Straker suddenly realized he would have to rethink another aspect of his investigation: specifically his observations of the surveillance they’d endured back in Moscow.

‘This intimidation was constantly ratcheted up,’ said Obrenovich. ‘My commercial activities in Russia were, then – and have been since – constantly investigated; they suffer unending interventions: raids by balaclava-wearing tax inspectors from the FSB's Economic Security Directorate are the Kremlin's favourite. Such harassment has caused me severe financial losses. Finally, I started receiving death threats to the extent that I had to get my family out of the country.

‘But that was exactly the kind of political oppression I was trying to put a stop to. So I was not deterred. If anything, having been driven into exile, it spurred me on. But I had a problem. Which politician could I back after Nemtsov was murdered? There weren’t that many around offering too much promise.

‘It soon became clear that the politician most worthy of any attention was Oksana Pavlova, the mayor of Moscow. So I decided to step up. Since Nemtsov's assassination, I have been bankrolling her entire political operation. To me, she is the only viable challenger to President Tarkovsky.

‘I saw the City of Moscow winning the Russian Grand Prix as the starting gun for Pavlova to become a national political contender,’ said Obrenovich. ‘With my F1 connections, I saw a material opportunity to use a Moscow Grand Prix as a platform to launch Mayor Pavlova – not just here in Russia, but as a world figure. I wanted her to be seen internationally as a new leader the West could believe in – a person through whom the world could believe in Russia again. A politician – a leader in waiting – ready to take over as president of Russia. At this moment, gentlemen, Oksana Pavlova is Russian democracy's last best hope.’

Straker found himself sighing as another piece of all this was making a little more sense. Under his breath, he said: ‘The Zhar-ptitsa, no less?’

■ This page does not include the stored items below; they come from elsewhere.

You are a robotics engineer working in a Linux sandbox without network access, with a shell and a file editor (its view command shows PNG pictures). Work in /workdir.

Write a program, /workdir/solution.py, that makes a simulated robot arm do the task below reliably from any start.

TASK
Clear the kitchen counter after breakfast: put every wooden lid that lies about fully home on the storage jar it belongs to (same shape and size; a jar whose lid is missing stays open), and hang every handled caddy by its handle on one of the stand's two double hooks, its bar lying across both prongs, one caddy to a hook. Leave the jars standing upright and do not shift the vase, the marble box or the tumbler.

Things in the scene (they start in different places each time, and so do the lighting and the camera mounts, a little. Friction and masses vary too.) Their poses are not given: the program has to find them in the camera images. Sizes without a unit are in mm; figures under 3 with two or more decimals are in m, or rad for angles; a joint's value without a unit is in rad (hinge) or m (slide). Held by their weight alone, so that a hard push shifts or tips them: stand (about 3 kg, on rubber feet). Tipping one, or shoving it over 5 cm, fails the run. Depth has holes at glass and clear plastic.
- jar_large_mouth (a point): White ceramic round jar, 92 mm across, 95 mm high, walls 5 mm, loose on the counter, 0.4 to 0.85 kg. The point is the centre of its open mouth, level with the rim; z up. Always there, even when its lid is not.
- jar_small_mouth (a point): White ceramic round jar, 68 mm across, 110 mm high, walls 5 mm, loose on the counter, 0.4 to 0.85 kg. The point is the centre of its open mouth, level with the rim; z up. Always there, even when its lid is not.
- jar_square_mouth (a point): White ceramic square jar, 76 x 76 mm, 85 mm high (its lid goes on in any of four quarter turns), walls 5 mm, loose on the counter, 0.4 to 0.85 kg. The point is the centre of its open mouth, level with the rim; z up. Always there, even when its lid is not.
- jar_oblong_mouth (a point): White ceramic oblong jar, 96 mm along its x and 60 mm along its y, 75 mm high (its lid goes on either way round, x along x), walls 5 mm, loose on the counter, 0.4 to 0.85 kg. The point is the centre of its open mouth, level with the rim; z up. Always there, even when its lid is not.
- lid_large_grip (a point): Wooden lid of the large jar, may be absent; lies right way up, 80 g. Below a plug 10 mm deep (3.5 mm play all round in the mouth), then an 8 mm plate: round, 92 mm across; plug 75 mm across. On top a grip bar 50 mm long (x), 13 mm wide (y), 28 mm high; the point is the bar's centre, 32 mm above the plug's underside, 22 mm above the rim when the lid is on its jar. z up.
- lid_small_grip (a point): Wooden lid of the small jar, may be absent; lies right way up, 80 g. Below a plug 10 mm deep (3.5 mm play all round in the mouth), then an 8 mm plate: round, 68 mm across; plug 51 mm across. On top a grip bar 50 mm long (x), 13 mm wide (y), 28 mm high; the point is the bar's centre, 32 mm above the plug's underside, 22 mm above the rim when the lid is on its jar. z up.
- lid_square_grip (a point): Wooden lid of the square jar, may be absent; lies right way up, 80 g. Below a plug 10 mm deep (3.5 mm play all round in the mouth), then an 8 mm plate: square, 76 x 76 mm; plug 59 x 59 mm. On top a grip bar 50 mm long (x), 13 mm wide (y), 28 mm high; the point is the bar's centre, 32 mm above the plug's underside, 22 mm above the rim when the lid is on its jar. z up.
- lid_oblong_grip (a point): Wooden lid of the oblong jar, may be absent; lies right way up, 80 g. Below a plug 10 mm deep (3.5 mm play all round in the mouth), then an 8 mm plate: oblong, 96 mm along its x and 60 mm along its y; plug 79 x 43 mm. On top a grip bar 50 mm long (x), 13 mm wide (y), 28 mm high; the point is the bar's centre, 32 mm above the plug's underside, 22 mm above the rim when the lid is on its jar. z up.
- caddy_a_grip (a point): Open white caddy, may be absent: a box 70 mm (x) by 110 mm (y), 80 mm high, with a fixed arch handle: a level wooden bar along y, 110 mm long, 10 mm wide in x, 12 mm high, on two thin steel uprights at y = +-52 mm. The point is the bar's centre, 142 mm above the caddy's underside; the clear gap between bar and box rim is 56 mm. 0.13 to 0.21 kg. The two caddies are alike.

Obrenovich smiled, acknowledging the connection Straker had just made. ‘So, I put Russia's leading racing driver, Yegor Baryshnikov, up to calling for a Moscow Grand Prix. I paid for his open letter, advocating it, to be advertised all over Russia. I convened and fronted the meetings with Arno Ravilious at Motor Racing Promotions Limited to negotiate the award of the race to Moscow. I put up the money to fund the bid and then to finance the development of the Grand Prix circuit. I also managed Mayor Pavlova's PR around the Moscow Grand Prix, so that it would maximize the political impact for her.’

While Obrenovich was talking, it brought to mind something that had been bugging Straker since their dramatic intervention to halt Sabatino's interrogation by the police in the hospital. That baf-fling question put to her by one of those police officers:

When did you agree to the rally with the mayor?

Straker wondered if that was how all this fitted together? Did that association begin to explain why the State was coming down so hard on Ptarmigan?

Straker, though, had to make further connections. ‘You didn’t explain how “politics” prompted you to remove the directors of Moscow 100.’

‘I didn’t remove them,’ said Obrenovich sharply, reaching unhurriedly for a croissant from a basket on the table.